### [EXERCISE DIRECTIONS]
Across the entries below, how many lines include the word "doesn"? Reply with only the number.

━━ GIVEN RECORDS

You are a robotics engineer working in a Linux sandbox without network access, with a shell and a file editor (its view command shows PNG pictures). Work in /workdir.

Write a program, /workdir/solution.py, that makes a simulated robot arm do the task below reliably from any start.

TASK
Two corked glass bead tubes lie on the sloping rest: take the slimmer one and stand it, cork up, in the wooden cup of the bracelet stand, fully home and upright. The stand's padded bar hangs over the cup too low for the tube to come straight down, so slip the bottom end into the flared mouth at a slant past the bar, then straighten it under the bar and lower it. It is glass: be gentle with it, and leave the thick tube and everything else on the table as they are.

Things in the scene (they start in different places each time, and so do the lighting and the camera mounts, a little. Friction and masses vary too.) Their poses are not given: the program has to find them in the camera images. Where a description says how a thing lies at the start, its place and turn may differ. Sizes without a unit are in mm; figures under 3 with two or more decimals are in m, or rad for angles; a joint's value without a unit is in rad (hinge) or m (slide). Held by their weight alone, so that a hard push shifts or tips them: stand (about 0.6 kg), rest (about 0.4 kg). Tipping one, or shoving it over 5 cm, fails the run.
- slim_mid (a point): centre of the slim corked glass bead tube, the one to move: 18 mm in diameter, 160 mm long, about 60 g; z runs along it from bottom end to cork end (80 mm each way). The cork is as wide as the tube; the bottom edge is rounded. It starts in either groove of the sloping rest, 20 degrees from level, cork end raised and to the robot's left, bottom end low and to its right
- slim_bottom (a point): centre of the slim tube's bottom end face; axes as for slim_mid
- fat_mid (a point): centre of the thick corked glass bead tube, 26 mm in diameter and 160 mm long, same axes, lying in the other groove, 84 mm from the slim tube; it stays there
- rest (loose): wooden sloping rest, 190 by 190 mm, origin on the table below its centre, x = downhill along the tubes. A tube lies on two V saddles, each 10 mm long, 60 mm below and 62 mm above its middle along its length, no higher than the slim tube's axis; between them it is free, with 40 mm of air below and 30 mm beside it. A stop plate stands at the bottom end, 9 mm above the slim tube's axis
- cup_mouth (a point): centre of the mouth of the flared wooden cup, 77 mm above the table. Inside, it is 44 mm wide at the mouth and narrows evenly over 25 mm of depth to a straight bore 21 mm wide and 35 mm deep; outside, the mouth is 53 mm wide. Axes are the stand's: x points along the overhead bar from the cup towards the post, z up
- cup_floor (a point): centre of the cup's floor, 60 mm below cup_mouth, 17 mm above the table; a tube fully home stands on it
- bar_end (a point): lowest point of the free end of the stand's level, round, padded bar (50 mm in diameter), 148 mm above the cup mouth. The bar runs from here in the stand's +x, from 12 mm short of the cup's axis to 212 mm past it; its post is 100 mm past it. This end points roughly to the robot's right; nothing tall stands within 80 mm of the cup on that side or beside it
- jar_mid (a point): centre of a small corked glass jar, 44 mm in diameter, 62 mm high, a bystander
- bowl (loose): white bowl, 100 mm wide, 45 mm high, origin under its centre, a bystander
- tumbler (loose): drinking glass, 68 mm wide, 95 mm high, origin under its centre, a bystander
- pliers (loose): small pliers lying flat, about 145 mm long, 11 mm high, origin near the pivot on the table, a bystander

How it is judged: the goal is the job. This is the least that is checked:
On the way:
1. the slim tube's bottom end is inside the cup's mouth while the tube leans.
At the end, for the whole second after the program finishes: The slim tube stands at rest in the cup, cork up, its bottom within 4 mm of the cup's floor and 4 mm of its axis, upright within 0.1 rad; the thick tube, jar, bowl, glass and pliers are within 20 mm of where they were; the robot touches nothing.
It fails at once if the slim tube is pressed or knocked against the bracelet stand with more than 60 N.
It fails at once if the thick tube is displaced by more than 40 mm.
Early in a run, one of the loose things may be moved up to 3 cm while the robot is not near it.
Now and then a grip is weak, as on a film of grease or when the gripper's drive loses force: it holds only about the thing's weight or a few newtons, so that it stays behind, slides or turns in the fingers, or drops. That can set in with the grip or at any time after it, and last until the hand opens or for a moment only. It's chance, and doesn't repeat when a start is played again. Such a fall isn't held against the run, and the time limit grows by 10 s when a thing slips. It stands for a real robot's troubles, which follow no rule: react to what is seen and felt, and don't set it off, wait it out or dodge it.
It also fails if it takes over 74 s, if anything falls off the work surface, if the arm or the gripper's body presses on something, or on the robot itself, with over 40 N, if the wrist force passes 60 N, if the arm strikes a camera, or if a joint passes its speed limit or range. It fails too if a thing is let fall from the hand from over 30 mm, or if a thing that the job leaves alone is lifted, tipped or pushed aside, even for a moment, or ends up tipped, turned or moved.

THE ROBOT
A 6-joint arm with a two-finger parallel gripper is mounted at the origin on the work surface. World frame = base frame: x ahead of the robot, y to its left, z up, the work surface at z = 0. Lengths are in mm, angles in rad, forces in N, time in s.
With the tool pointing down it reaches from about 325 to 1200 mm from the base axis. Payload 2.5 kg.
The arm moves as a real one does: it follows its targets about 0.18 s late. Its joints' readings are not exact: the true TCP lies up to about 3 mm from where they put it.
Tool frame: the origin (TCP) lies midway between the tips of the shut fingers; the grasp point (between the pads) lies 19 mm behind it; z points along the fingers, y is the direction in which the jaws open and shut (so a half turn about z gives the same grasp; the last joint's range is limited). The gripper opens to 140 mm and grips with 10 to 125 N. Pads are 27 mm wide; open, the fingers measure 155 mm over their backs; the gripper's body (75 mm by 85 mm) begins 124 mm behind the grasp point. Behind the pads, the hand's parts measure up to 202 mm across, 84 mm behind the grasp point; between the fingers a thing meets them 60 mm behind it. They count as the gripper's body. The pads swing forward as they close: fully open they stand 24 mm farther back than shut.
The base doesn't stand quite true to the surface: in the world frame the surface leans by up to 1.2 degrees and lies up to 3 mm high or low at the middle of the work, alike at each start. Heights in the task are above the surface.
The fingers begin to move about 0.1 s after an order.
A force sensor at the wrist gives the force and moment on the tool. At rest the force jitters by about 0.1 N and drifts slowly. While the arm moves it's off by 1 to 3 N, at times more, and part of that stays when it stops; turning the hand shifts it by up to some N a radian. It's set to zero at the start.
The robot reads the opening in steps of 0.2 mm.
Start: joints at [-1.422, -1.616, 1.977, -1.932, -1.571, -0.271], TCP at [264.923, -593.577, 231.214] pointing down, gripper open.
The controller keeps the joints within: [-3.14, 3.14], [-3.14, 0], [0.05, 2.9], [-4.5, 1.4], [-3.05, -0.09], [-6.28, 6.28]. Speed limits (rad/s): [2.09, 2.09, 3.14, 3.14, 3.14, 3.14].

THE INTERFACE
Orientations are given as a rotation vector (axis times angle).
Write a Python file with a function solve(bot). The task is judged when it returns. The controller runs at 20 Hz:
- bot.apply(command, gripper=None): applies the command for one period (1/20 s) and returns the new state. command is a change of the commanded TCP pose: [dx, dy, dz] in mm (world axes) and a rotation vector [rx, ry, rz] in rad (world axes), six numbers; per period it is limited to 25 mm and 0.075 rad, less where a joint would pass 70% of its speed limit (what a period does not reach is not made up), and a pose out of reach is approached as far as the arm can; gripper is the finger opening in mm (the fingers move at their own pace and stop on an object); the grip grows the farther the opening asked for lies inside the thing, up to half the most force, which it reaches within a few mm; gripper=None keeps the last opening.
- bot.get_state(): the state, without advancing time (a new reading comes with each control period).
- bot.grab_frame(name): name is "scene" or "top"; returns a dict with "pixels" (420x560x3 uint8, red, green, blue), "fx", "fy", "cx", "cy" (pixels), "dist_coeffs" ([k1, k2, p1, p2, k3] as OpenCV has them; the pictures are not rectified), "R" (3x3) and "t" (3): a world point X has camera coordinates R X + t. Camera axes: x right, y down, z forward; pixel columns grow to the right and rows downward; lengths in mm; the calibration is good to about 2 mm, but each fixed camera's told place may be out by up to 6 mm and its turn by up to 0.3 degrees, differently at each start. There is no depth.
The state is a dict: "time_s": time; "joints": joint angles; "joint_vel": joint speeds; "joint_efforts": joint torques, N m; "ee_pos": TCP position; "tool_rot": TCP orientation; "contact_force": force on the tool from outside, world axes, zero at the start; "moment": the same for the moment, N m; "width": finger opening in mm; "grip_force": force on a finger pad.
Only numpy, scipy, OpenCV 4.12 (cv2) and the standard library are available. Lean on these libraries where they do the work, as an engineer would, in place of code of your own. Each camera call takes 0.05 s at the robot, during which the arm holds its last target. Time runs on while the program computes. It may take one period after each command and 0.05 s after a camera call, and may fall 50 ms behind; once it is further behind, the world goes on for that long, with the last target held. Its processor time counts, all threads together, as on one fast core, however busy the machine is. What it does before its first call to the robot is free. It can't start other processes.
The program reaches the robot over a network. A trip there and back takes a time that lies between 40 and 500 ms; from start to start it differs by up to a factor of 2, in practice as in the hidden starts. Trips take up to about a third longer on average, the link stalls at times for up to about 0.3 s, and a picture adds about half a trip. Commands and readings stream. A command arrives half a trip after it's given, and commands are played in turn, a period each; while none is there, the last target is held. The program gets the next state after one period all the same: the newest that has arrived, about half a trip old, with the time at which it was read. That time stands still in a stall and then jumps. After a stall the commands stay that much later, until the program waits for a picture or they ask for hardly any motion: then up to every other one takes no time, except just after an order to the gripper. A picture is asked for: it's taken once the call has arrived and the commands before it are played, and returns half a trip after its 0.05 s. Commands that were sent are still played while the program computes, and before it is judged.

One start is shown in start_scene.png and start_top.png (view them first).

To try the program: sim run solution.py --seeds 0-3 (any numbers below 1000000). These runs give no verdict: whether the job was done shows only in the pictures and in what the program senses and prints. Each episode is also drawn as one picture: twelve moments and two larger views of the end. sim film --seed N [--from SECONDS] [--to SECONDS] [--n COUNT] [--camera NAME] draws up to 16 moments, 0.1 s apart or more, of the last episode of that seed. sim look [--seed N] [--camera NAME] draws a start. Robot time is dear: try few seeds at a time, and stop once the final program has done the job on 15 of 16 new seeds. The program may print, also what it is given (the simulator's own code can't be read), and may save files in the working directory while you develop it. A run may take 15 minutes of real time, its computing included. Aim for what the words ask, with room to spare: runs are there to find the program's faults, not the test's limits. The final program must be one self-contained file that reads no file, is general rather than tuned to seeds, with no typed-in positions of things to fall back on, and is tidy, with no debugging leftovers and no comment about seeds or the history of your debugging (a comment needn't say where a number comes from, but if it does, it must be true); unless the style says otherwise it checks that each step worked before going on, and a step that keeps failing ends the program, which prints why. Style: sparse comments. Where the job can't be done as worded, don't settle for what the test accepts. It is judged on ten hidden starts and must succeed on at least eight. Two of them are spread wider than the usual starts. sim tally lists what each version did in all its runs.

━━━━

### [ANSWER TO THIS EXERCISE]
2